The tutorial schedule for the conference is located here and with so many good ones, it was hard to choose which one(s) to go to.
For the morning session, I attended Peter Zaitev’s tutorial entitled  ”InnoDB and XtraDB Architecture and Performance Optimization”. As must of us know, Peter Zaitev is the CEO and Co-Founder of Percona and an expert in InnoDB/XtraDB architecture, performance, and optimization. The session was quite good and informative. Peter went over the core InnoDB/XtraDB options in regards to performance and even some of the more. It was interesting to learn some of the more exotic options available in XtraDB (Percona’s variant of InnoDB with performance improvements) such as the ALL_O_DIRECT option for innodb_flush_method and how it impacts performance. Considering that the vast majority of the deployments of MySQL in businesses use InnoDB, the talk is quite relevant and informative.

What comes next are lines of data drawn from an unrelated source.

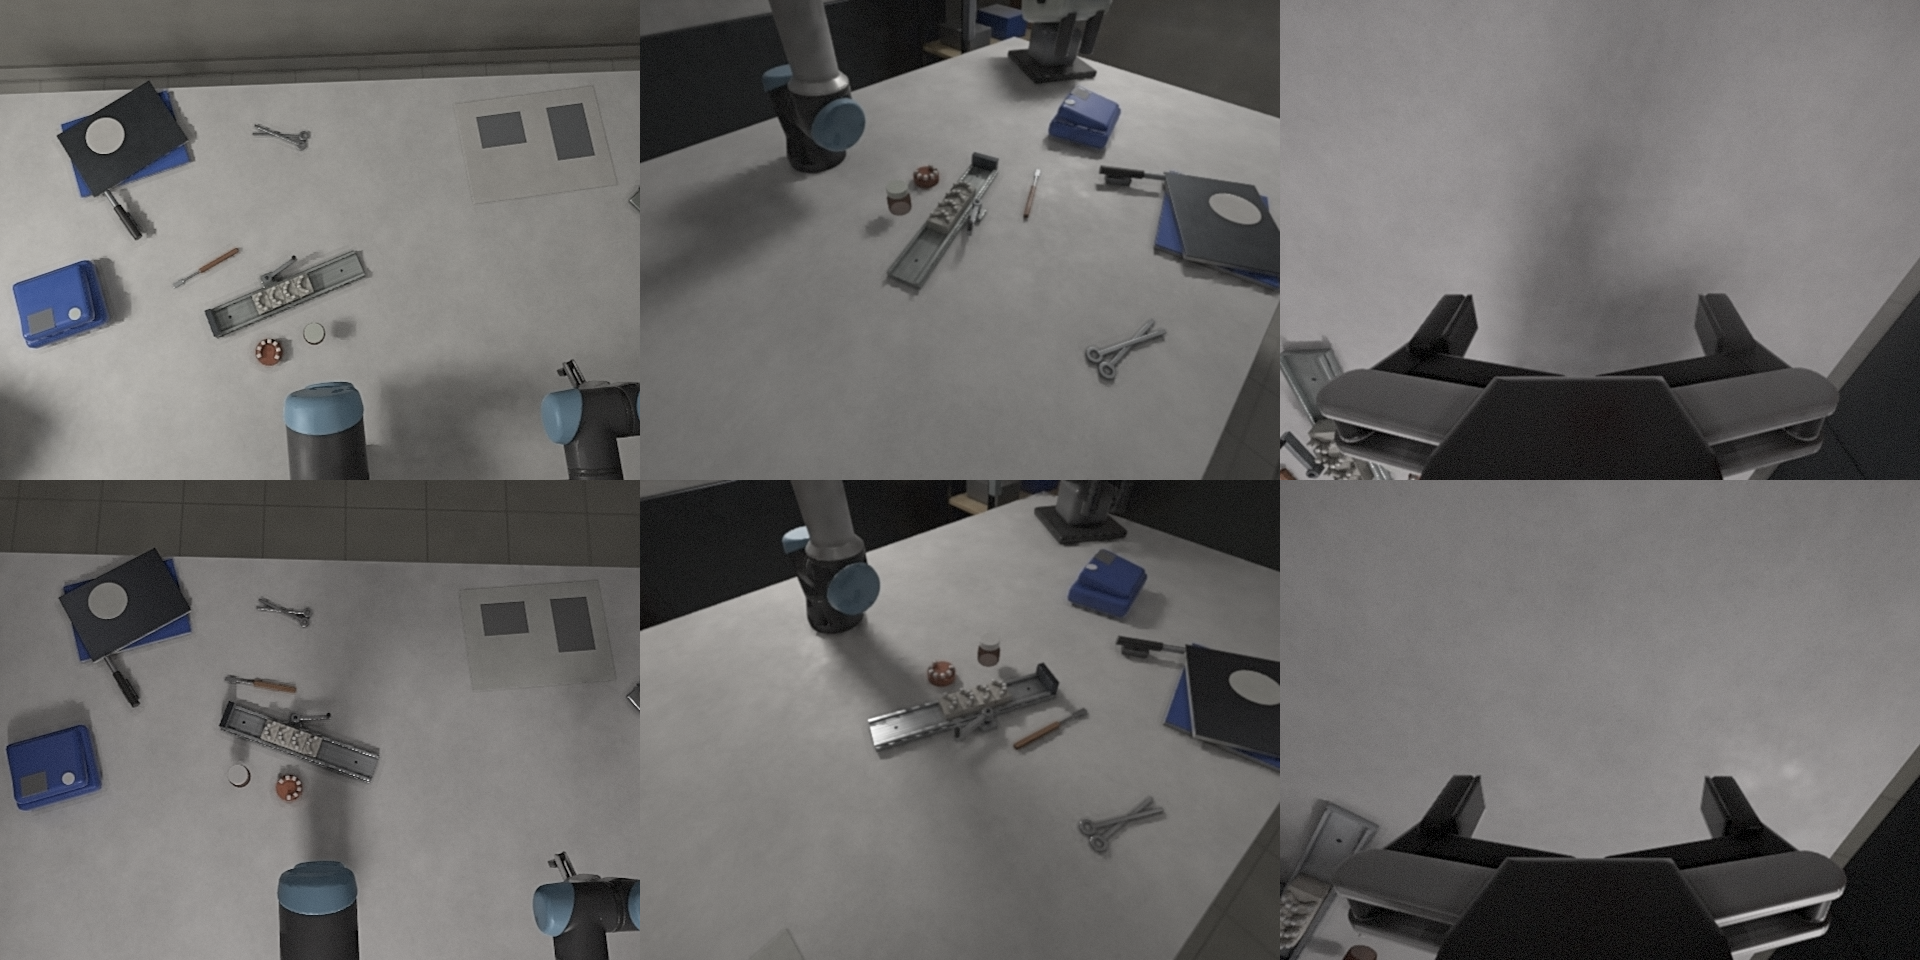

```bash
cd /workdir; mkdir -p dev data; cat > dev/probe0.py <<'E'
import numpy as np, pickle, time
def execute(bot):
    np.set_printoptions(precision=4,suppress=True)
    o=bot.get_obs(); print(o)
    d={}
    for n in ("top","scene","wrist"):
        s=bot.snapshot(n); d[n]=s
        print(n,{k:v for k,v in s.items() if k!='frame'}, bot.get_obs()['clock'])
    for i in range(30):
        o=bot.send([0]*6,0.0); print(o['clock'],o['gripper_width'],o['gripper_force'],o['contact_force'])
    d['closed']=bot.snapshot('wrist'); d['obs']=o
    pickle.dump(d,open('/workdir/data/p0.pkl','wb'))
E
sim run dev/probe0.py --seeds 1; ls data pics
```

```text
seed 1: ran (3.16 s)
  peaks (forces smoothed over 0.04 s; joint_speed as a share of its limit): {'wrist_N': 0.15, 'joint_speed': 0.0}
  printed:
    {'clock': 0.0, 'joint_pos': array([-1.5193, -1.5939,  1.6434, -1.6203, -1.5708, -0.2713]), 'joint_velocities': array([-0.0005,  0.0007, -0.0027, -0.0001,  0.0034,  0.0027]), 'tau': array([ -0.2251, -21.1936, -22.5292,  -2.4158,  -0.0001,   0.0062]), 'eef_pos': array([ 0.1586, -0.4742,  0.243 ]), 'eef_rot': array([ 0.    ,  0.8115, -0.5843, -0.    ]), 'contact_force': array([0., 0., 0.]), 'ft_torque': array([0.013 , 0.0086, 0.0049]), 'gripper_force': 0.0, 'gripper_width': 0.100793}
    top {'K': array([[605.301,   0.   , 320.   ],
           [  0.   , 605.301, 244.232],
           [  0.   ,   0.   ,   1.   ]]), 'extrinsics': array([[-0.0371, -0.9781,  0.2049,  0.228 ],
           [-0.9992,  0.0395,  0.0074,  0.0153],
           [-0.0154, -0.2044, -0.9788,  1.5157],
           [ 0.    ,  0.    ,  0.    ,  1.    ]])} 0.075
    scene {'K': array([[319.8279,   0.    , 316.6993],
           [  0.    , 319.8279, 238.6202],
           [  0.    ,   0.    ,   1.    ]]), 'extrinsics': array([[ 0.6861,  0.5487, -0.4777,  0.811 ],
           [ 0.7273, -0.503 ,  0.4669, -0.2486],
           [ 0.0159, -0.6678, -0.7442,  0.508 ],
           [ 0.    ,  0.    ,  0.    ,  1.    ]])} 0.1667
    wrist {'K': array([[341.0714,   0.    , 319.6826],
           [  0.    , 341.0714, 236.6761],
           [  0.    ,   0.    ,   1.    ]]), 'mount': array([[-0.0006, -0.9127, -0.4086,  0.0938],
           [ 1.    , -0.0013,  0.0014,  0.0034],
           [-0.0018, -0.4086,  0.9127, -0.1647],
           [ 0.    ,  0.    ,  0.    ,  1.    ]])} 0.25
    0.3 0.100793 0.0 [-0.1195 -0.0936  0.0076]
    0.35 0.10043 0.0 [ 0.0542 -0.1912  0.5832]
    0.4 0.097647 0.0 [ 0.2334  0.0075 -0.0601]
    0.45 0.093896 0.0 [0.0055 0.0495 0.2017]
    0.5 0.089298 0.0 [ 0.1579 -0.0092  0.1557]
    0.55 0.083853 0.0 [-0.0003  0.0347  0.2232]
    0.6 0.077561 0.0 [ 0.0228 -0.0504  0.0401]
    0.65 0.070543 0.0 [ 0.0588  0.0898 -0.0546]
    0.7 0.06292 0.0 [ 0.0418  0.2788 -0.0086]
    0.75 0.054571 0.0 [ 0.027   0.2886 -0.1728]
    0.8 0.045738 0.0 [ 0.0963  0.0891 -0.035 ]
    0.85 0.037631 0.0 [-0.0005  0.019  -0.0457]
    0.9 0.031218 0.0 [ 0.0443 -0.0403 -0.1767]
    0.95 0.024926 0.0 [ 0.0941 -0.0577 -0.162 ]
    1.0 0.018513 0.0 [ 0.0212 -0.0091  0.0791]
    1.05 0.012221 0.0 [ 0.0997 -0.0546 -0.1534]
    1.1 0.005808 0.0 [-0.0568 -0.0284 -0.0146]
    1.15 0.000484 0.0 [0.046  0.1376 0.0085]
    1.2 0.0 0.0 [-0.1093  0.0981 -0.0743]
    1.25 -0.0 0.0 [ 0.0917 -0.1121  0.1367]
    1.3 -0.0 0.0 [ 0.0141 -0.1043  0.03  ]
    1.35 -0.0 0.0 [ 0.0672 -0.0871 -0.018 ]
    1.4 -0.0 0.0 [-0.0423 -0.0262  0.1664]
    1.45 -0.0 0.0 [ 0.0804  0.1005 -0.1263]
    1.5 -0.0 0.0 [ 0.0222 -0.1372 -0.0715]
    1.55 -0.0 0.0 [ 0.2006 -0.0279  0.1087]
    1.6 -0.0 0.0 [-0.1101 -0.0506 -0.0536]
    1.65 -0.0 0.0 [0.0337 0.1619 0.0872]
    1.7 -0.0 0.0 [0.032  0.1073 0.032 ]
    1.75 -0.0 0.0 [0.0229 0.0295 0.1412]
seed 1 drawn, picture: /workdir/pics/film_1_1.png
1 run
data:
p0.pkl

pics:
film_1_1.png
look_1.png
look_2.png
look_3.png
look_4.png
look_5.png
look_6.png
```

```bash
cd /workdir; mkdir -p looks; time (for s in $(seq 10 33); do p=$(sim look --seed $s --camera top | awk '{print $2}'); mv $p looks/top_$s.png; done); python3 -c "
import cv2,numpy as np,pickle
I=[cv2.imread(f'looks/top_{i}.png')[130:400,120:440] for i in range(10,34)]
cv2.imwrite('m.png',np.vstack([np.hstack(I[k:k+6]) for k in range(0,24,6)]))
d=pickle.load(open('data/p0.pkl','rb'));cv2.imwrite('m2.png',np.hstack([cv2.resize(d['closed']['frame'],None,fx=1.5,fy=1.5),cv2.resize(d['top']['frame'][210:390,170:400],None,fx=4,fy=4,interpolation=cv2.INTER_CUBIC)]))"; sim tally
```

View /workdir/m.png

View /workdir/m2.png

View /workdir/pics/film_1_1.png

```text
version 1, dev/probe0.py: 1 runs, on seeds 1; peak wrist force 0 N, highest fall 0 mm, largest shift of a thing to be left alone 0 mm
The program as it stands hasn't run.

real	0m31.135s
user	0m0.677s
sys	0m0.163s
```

For the afternoon session I attended “Linux and H/W optimizations for MySQL” by Yoshinori Matsunobu of Facebook. If I had to say one thing about this session, it would be one giant info dump and I need another 30 hours to study the numbers. Yoshinori compared MySQL performance across various hardware configurations, software configuration, memory settings, version of MySQL, MySQL configurations, etc, and gathered some interesting and sometime unintuitive numbers. He also showed how modern hardware amplified  the replication lag issue which is common to slaves in MySQL and how to deal with it by judiciously using SSDs.